Harry shivered. The fog was thick here; the ante-room walls dripped with condensation and the air was cold enough to make his teeth hurt as he dragged in another huge breath. His broom was a splintered wreck; glimmers of brass fittings nestled amongst the clumps of twigs and curls of scorched varnish. He'd hauled on the broom hard enough to split the shoulder seam of his robe - the muscle there alternated between baleful throbbing and a worrying numbness - and had felt his toes scuff the flagstones before he'd managed to pull up out of the dive.
That was when things had started to go wrong, even as he'd dared to think he'd escaped the worst. Emerging into the entrance hall, he'd had to make another screeching turn to avoid barrelling into a wall of what he took at first to be lifelike statues and had found himself neatly funnelled into the ante-room at the side of the hallway, where he'd encountered, in quick succession, a heap of broken furniture, dented armour and then the rotting remains of a carpet, which had probably saved his life. His broom had been less fortunate, leaving him embroiled in the mouldy wool and plunging into the far wall with a horribly final crash.
Inferi! Those had been Inferi, out in the hall. Scrabbling free of the carpet's clammy grasp, he slithered to the floor and raised his wand, expecting the doorway to be filled with blank faces and pale, clutching hands. Nothing. He risked a glance around the side of the doorframe - the door had long since been ripped from its hinges - and saw the figures standing where they had been, somehow menacing in their stillness, unpleasantly like puppets whose operator had momentarily stepped away, leaving them hanging lifelessly by their strings. Most were facing towards the main doors, their hands dangling at their sides, but Harry thought he recognised the profile of Professor Sinistra. It was hard to be sure; mildew had grown out of the collar of her robes and crept up to fill the withered hollow of her cheek and temple, and her hair was caked in moss and dirt.
Harry felt as if his skin was crawling away from his body, and his scalp prickled as his hair, never neat, tried to stand on end. Professor Sinistra. I'm so sorry. He clamped down on a moan of horrified pity and looked past the inert forms to the steps leading up to the Great Hall - to get there, he would have to walk right past them all.
The cloak would be...
It must be kept hidden at all times. Even if you're caught, the dagger must reach the Dark Lord intact - they must not disarm you.
Harry scowled, in spite of his fear, at the remembered exchange. It's all right for you, Snape. You don't have to face him. He reached inside the collar of his robes, tugging out the tightly folded bundle of the cloak, slippery and cool around the length of crystal and glass beneath. He'd admired the dagger, when he'd first seen it, a thin spike of greyish, honeycombed glass, set into a ridged and patterned handle. The Archaeus hadn't been in it, then - Snape had added the final ingredient before his eyes, upending a small vial into a black glass jar and swirling the contents with a look of grave concentration. Harry had resisted the temptation to ask 'is that it?' and had simply watched mutely while the dour wizard, with infinite care, unscrewed the dagger hilt and funnelled the potion - a thin liquid, translucent blue and faintly glowing - into the blade.
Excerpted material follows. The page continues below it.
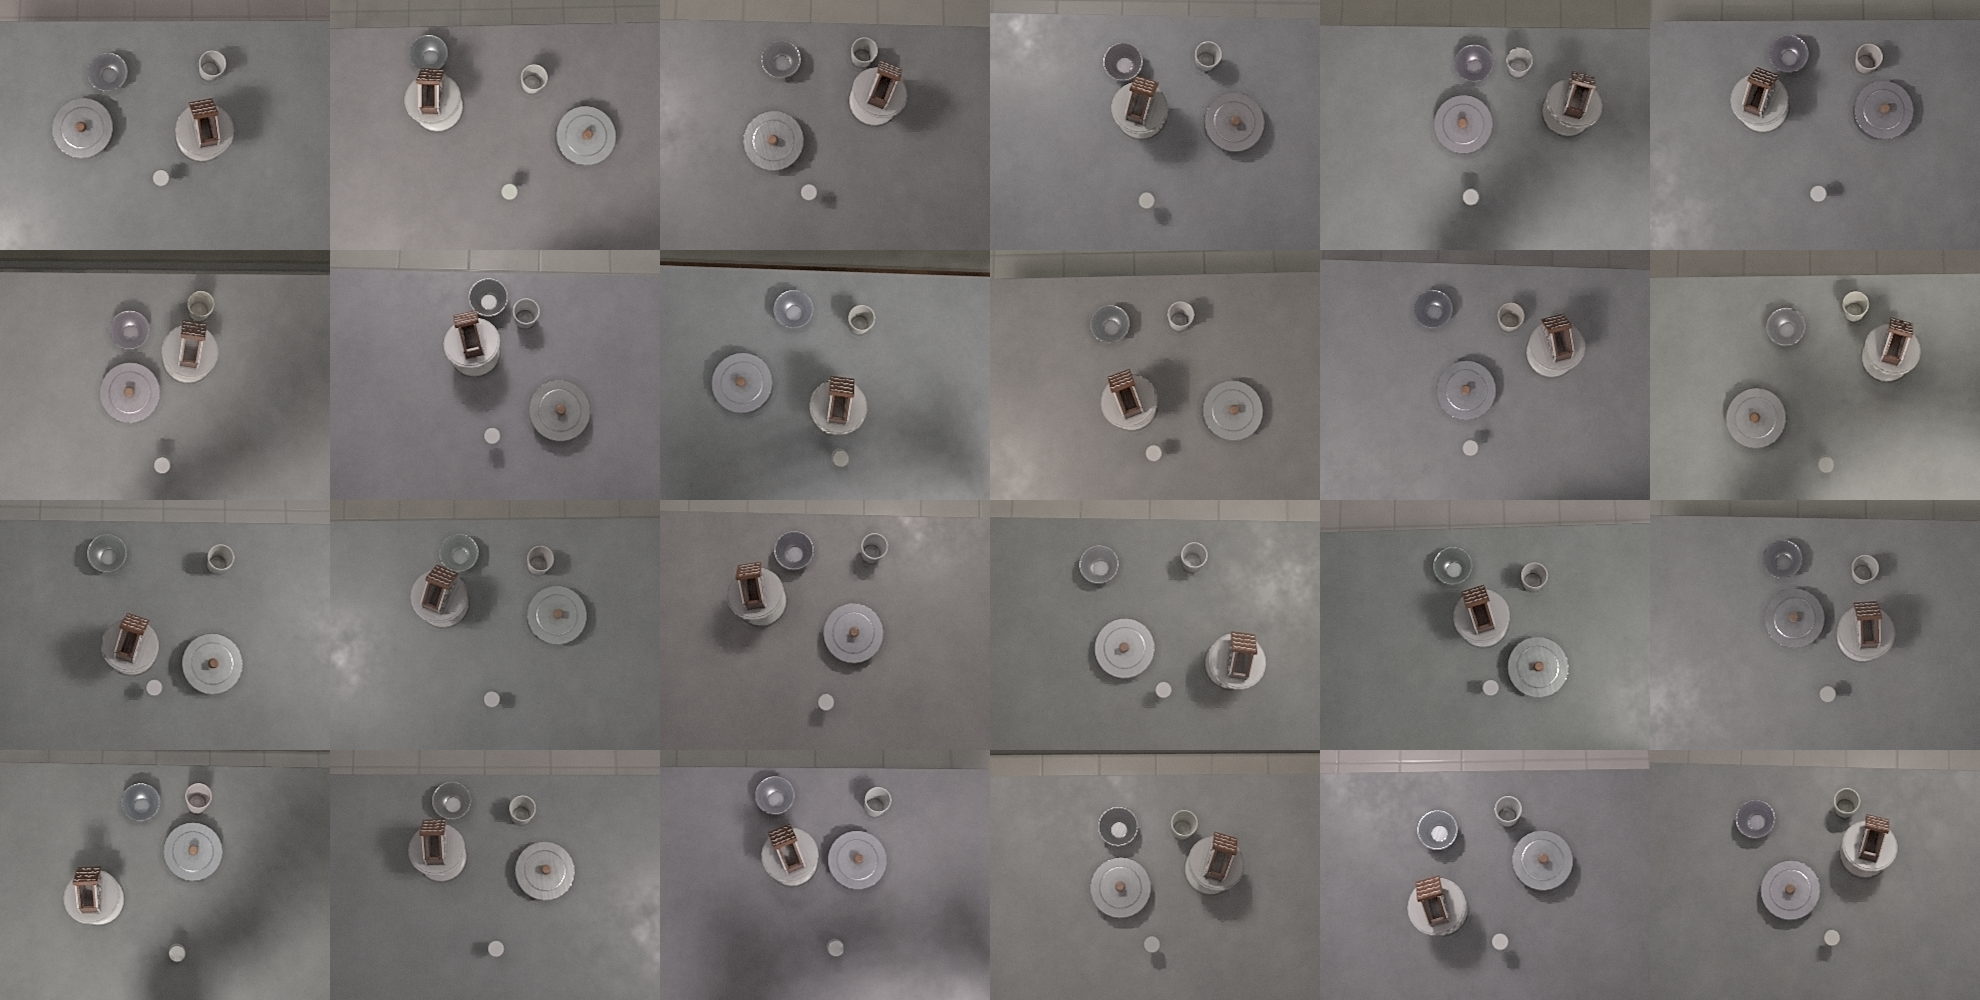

Now he was tempted to turn back the folds of the cloak to check the dagger was intact after his crash landing. And if it's not? Are you going to turn around and go back and tell everyone 'sorry, I messed it up'? And then what? Keep running away from him forever? He shook his head, his mouth set in a firm line.
"No. I have nowhere else to go."
Holding the cloak-enfolded dagger tightly in one hand, his wand in the other, he stepped out into the entrance hall.